L’OFPPT a entrepris de profondes réformes des méthodes de gestion par l’adoption d’une approche d’optimisation et de mutualisation des ressources et des moyens existants et la modernisation des modes de management aux niveaux central et régional.
Les effectifs ont été multipliés par 3,5 depuis 2002 (de 57.000 en 2002/2003 à plus de 194.000 en 2008/2009), alors que les principales sources de financement n’ont pas connu le même rythme de croissance.
Ces efforts ont permis de réduire le coût de la formation, passé de 13.000 DH /an/ stagiaire, à moins de 8.700 DH tout en stabilisant les effectifs du personnel.
Je dois également ajouter à ce propos que l’OFPPT participe à hauteur de 30% à son propre budget grâce à la diversification de ses ressources propres. Le montant global de cette participation a été multiplié par 6 entre 2002 et 2008.
Néanmoins, pour garantir le développement du dispositif et assurer l’accompagnement des grands projets structurants par les ressources qualifiées nécessaires, l’OFPPT doit pérenniser et accroître les moyens et les sources de financement.
C’est pour cela que le plan de Développement 2008-2009/2012-2013 fera l’objet d’un contrat-programme entre l’OFPPT et l’État, afin que nous puissions disposer des moyens humains et financiers en conséquence.
J’aimerais ajouter à ce propos qu’une étude sur la pérennisation du financement de l’OFPPT est actuellement en cours avec l’implication du ministère de l’Économie et des Finances.
F.N.H. : Comment estimez-vous les tendances actuelles de l’offre de formation garantie par l’OFPPT ?
L. B. : Nous pouvons affirmer que notre action est placée dans une approche qui permet d’appréhender les besoins sectoriels en amont et d’être au diapason des exigences des opérateurs nationaux et internationaux.
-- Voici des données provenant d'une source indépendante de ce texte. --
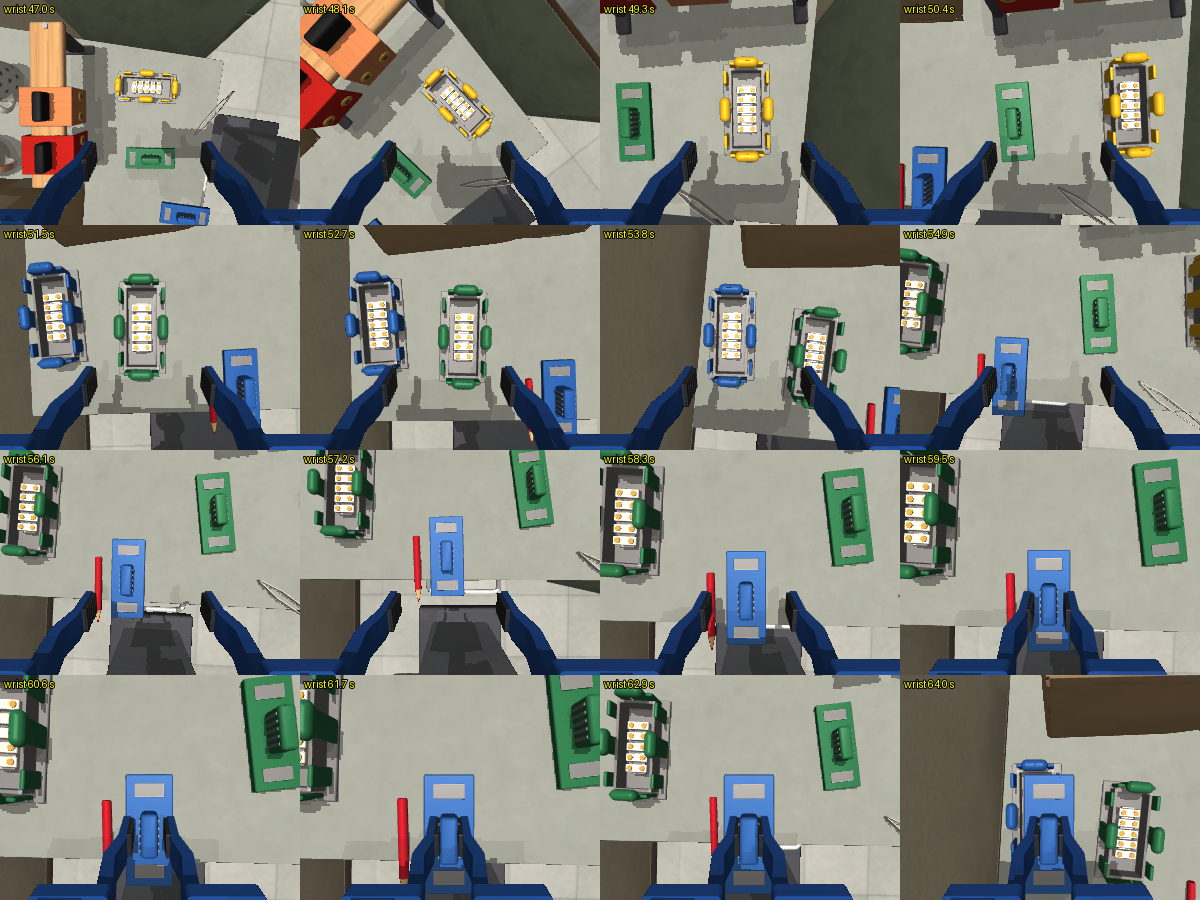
De ce fait, notre offre est la résultante des priorités des pouvoirs publics et des besoins des opérateurs économiques tels que nous les déterminons en concertation avec les différents partenaires aux niveaux local, régional et national.
Nous couvrons tous les secteurs économiques, avec des offres de formation ouvertes sur 4 niveaux, dans 146 métiers et 77 formations qualifiantes dans des secteurs porteurs de croissance et d’emplois.
Mais, il demeure que notre action est pénalisée par l’absence de licences professionnelles à l’OFPPT. Nous réclamons depuis longtemps l’instauration de passerelles entre l’OFPPT, la formation professionnelle en général, et l’enseignement supérieur ainsi que la mise en place d’un diplôme Bac+ 3 à l’Office.
La création de ces licences professionnelles concrétisera d’ailleurs les recommandations de la Charte nationale de l’éducation et de la formation qui a prévu l’instauration de passerelles entre la formation professionnelle et l’Enseignement supérieur.
L’existence de ces passerelles entre les différentes composantes du système d’enseignement et de formation va renforcer les synergies et apportera le dynamisme nécessaire pour mieux accompagner les besoins économiques et améliorer l’employabilité des jeunes.